Currently the start of the Worcester Birmingham canal is a muddy ditch, devoid of water from Worcester Bar to the turn at the Mailbox. This section of the canal is an extended aqueduct over Holiday Street and a disused railway tunnel. The base of the canal has failed flooding the old railway tunnel beneath so coffer dams have been constructed and diesel pumps are roaring away keeping the water at bay till repairs are completed at Easter. This is good news for the canal which celebrates its 200th anniversary this year, but less good for the residents of the nearby swanky flats who will enjoy a diesel drone for the next six weeks.

The base of the canal offers a mouthwatering selection of detritus, rubbish which would delight the most discerning WRG clean up squad!

The new hotel extension to the NIA, Birmingham.

Curiosity satisfied we walked back to Old Turn Junction admiring the gleaming new addition to the NIA as we progressed down Farmers Bridge Locks and back to our car.  With the sun offering some real heat on our faces its good to know that we will soon be boating through these locks rather than slogging our way along the towpath.

Sunday 1 March 2015

Birmingham Library

Birmingham Library
February 2015

I think I must be just about the last person to visit Birmingham's controversial new library.

View from the Secret Garden viewing platform of Birmingham Library

The old Birmingham Library was a truly horrible bit of brutal 1960's architecture, slabs of grim concrete piled in top of each other like an inverted pyramid.
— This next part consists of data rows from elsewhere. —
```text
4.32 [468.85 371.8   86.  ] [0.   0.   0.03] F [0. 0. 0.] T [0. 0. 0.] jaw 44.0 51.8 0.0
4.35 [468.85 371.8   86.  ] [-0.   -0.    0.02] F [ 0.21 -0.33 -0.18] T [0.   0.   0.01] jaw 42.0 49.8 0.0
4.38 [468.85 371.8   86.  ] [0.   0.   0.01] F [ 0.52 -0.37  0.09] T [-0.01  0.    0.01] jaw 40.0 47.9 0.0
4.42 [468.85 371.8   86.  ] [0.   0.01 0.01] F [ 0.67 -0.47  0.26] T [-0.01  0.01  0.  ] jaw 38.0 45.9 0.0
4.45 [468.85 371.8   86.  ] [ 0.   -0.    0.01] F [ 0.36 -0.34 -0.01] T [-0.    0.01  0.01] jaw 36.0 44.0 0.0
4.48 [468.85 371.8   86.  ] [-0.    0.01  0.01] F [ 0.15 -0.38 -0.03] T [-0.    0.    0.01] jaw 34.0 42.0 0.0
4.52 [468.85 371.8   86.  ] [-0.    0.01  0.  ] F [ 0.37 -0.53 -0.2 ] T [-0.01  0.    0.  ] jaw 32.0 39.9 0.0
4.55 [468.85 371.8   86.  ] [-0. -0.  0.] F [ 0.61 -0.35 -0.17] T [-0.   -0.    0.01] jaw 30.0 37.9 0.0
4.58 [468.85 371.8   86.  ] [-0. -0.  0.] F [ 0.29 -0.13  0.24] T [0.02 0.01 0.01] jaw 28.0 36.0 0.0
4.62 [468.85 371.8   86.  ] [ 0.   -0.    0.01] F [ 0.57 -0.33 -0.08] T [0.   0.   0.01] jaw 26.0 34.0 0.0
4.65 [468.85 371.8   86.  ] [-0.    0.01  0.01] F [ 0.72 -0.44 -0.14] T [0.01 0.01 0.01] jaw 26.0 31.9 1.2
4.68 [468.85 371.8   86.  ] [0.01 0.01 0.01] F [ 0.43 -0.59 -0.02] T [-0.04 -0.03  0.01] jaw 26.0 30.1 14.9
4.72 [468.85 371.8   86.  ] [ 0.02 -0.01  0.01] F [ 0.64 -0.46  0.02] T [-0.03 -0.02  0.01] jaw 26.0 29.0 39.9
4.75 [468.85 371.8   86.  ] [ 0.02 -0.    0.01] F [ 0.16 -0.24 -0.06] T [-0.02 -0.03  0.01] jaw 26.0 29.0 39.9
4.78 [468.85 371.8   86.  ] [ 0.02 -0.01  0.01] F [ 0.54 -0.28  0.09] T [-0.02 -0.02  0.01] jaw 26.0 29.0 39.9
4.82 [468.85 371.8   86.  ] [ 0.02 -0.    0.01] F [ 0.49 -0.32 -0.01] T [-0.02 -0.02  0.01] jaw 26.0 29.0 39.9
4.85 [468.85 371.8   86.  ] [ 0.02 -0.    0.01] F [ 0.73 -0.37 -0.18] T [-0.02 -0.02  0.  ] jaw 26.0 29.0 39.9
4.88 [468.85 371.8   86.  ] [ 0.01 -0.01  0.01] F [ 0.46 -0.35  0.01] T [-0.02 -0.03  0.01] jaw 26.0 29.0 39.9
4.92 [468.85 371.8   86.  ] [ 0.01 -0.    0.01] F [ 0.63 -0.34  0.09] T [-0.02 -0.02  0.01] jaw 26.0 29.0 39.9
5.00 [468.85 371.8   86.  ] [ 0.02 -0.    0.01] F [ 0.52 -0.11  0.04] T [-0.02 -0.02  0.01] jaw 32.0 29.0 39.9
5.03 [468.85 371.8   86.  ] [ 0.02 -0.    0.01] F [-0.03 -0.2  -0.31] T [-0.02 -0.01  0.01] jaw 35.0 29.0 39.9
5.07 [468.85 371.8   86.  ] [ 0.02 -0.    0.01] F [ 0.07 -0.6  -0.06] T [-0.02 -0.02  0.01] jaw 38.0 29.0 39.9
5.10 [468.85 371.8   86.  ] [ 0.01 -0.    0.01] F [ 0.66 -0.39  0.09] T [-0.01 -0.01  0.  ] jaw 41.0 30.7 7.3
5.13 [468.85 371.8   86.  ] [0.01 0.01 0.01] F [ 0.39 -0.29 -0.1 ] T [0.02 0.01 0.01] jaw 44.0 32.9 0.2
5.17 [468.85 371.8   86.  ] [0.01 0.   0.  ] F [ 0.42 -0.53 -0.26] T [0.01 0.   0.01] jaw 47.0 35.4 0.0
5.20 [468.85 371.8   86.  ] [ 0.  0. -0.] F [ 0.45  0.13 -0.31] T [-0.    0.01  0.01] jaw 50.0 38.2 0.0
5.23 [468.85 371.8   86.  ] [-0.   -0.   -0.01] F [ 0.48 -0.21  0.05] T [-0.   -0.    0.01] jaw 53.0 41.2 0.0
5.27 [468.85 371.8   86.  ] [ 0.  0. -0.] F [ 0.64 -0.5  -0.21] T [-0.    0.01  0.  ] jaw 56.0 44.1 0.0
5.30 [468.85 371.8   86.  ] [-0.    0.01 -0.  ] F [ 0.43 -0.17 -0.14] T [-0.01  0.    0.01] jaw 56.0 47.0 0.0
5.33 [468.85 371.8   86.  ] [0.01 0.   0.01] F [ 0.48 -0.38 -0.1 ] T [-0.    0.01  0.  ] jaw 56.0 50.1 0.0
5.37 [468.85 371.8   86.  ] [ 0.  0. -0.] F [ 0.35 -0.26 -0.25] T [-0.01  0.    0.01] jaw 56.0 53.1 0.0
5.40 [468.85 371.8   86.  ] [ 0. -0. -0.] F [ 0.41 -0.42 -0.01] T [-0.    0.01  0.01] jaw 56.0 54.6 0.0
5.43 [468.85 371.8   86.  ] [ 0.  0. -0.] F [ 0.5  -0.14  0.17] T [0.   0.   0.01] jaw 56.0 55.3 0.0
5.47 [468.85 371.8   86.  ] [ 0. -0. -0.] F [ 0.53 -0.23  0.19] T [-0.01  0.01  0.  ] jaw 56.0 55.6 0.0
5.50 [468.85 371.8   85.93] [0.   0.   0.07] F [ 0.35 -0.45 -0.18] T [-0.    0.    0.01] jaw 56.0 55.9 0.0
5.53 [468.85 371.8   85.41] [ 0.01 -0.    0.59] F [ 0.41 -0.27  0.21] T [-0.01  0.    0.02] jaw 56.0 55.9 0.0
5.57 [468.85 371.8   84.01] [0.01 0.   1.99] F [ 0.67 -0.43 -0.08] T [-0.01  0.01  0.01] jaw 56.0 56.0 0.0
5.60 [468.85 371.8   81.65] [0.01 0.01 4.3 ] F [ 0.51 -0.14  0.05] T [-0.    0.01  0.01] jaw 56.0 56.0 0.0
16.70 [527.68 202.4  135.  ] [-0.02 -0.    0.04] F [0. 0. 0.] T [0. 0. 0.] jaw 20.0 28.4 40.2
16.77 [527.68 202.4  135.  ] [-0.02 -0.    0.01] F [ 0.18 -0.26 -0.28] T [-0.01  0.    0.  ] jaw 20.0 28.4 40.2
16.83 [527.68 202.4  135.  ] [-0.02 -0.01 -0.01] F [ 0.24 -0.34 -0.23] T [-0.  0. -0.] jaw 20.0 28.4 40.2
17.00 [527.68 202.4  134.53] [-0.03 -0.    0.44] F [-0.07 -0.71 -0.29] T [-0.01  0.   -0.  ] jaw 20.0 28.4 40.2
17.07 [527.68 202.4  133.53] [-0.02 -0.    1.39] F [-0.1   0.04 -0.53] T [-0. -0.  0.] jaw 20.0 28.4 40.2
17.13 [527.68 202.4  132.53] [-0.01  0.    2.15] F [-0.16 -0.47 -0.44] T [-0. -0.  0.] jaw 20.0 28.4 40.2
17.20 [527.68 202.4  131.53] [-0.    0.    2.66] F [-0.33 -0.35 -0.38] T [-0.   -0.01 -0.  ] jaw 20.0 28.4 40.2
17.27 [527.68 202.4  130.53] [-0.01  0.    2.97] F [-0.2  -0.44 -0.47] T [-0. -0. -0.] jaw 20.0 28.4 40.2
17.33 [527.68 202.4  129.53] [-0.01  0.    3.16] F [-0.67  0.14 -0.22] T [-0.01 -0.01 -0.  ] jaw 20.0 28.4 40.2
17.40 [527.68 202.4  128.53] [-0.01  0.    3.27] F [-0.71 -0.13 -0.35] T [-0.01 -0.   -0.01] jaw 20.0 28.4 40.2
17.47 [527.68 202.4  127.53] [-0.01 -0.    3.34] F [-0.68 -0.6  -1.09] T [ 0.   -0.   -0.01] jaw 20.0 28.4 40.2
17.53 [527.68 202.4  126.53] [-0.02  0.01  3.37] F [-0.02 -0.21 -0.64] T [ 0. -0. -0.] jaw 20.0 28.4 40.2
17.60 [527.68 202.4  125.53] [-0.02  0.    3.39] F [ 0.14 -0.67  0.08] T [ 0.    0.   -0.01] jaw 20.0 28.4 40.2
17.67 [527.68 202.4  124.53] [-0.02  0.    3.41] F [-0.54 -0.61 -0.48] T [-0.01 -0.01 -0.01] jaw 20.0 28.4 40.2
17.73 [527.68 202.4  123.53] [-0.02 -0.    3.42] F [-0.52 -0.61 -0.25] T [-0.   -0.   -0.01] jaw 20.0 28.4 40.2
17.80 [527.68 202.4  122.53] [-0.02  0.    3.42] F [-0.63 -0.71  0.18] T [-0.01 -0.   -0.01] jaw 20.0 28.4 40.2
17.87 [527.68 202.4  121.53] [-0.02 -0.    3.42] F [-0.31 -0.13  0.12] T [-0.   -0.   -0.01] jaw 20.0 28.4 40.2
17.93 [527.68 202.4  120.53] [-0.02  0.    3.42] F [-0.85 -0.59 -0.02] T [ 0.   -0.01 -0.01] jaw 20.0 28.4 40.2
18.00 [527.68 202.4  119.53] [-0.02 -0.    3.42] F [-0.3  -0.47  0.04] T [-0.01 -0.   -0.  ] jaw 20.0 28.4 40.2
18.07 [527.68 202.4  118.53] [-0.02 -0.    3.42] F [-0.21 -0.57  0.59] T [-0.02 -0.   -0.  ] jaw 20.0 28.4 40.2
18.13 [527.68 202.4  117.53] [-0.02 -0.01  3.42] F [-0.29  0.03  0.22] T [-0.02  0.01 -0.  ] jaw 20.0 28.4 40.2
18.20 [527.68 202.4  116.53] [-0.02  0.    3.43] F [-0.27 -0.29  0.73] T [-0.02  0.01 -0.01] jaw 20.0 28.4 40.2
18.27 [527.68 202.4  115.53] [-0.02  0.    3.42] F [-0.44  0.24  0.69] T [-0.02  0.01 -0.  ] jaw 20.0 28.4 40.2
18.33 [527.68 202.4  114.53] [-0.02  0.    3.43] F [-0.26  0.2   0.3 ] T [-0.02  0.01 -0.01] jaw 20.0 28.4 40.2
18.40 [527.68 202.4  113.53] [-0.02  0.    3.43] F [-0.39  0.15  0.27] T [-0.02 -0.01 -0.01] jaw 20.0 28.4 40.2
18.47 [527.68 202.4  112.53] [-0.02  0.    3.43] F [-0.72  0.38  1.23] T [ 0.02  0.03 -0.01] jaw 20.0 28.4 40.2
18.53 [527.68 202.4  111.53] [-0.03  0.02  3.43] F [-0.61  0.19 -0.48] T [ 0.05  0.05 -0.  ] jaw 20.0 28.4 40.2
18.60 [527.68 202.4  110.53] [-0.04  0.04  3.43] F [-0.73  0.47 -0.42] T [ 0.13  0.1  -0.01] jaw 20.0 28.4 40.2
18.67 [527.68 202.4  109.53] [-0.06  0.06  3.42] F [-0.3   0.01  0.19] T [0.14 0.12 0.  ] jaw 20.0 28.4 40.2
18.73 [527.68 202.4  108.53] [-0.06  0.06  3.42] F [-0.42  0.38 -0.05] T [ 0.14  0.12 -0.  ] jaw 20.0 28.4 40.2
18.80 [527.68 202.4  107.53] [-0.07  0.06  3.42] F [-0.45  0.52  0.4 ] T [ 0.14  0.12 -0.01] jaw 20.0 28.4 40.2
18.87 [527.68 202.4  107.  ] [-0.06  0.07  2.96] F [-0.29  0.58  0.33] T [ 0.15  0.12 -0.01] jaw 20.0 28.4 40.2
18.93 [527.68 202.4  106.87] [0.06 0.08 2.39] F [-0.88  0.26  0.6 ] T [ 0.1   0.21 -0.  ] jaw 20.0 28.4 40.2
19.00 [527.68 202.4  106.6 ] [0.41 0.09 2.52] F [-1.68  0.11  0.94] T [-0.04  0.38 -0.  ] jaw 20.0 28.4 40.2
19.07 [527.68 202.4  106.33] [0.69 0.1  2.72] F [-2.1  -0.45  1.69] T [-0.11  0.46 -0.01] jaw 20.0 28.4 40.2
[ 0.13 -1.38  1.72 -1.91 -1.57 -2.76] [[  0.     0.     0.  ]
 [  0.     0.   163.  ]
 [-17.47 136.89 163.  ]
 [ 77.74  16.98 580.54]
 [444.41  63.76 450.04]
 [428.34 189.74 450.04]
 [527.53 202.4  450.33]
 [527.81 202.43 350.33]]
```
Thankfully it didn't survive many decades and a new Francine Houben designed structure was opened in 2013 in centenary square adjoining the Rep Theatre - a strong addition to the contemporary gems which already surround Centenary Square.

Whilst its a bit boxy from the outside its the interior which offers the wow factor. The central atrium is built in a circle with galleries offering access to the rare reference books, rising up over several stories. We ascended the escalators and travelator which criss cross the atrium and to my delight we found ourselves in the map room. This room contains hundreds of maps of Birmingham and of course, I was soon throwing sheets over the desk and assembling a mosaic of the central section of the BCN. Sadly I had nowhere enough time to satisfy my curiosity but as Arnie said, "I'll be back"!

The reconstructed Shakespeare Memorial Room

With the serious bit of the library explored, we ventured up to the very top where an indoor viewing platform offered a great view of central Birmingham and then a real gem - the Shakespeare Memorial Room. Set inside a 21st century testament to modernity is a little 19th century shrine dedicated to Shakespeare. The old Shakespeare Room has been reassembled panel by panel and offering a tangible link between the past and the present.

Finally there is the secret garden - an outdoor viewing platform which offers views to the north and west, including the NIA and the Old Main Line from Cambrian Wharf to Old Turn Junction. The new library has an odd link to Brindley's original Birmingham Canal. The original terminus was into a wharf which extended beyond Cambrian Wharf and a basin which sits beneath the foundations of the new library building.